For `Pt(H_(2))|H_(2)O` , reduction potential at `298 K` and `1 atm` is `:`

To find the reduction potential for the half-cell reaction `Pt(H₂)|H₂O` at 298 K and 1 atm, we can follow these steps: ### Step 1: Write the oxidation half-reaction The oxidation reaction for hydrogen can be written as: \[ \text{H}_2 \rightarrow 2\text{H}^+ + 2e^- \] ### Step 2: Determine the reaction quotient (Q) For this reaction, the reaction quotient \( Q \) is given by the concentration of the products raised to the power of their coefficients divided by the concentration of the reactants raised to the power of their coefficients. In this case: \[ Q = \frac{[\text{H}^+]^2}{P_{\text{H}_2}} \] Given that the concentration of \( \text{H}^+ \) in pure water is \( 10^{-7} \, \text{M} \) and the pressure of \( \text{H}_2 \) is 1 atm, we can calculate \( Q \): \[ Q = \frac{(10^{-7})^2}{1} = 10^{-14} \] ### Step 3: Use the Nernst equation The Nernst equation is given by: \[ E = E^0 - \frac{0.0591}{n} \log Q \] Where: - \( E^0 \) is the standard reduction potential (0 V for the hydrogen electrode). - \( n \) is the number of moles of electrons transferred (2 for this reaction).
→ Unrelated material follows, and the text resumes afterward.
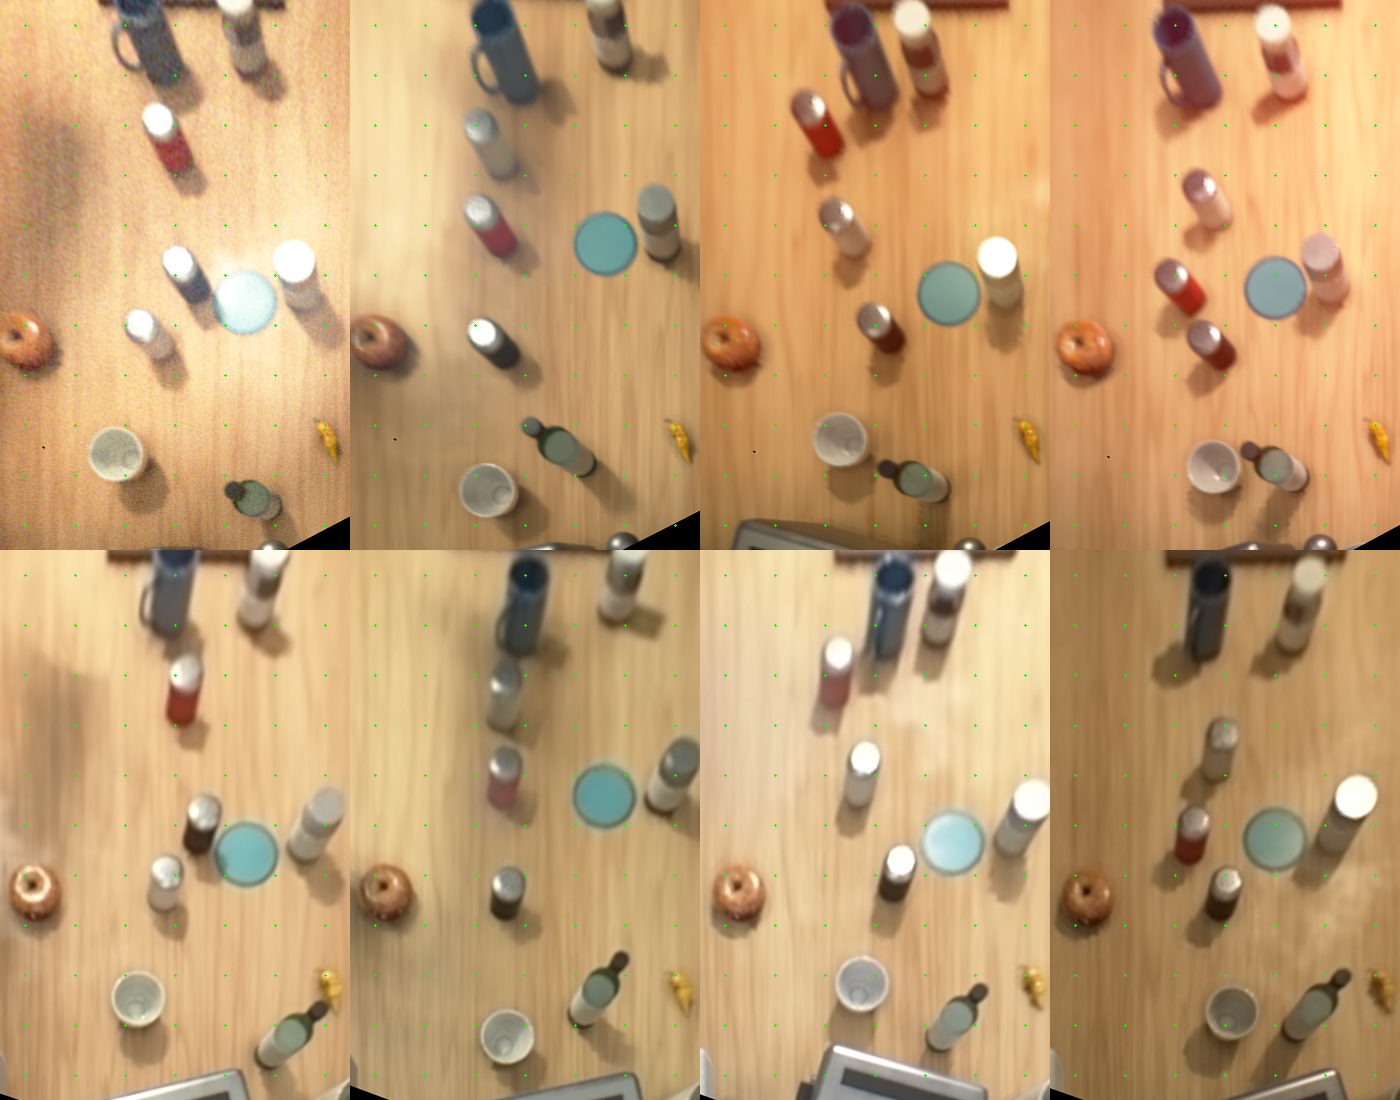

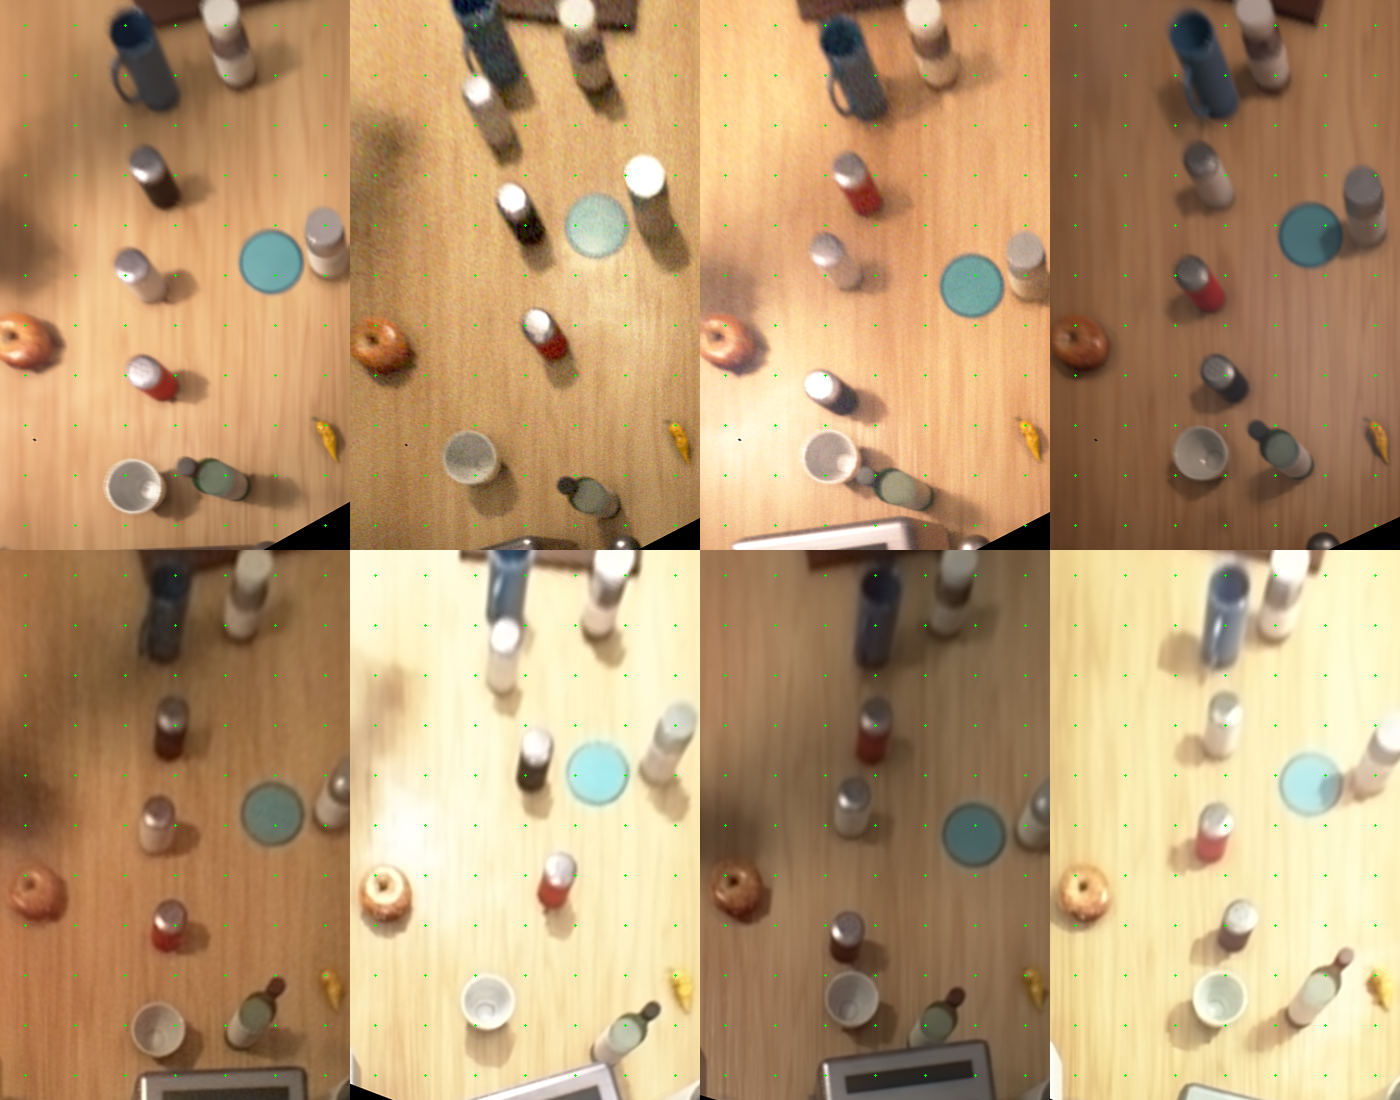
Substituting the values into the equation: \[ E = 0 - \frac{0.0591}{2} \log(10^{-14}) \] ### Step 4: Calculate the logarithm The logarithm of \( 10^{-14} \) is: \[ \log(10^{-14}) = -14 \] ### Step 5: Substitute the logarithm value into the Nernst equation Now substituting back: \[ E = -\frac{0.0591}{2} \times (-14) \] \[ E = \frac{0.0591 \times 14}{2} \] ### Step 6: Perform the calculation Calculating the above expression: \[ E = \frac{0.8264}{2} = 0.4132 \, \text{V} \] ### Step 7: Change the sign for reduction potential Since we are looking for the reduction potential, we take the negative of the calculated value: \[ E_{\text{reduction}} = -0.4132 \, \text{V} \] ### Final Answer The reduction potential at 298 K and 1 atm for the half-cell `Pt(H₂)|H₂O` is approximately: \[ \text{E} = -0.4132 \, \text{V} \]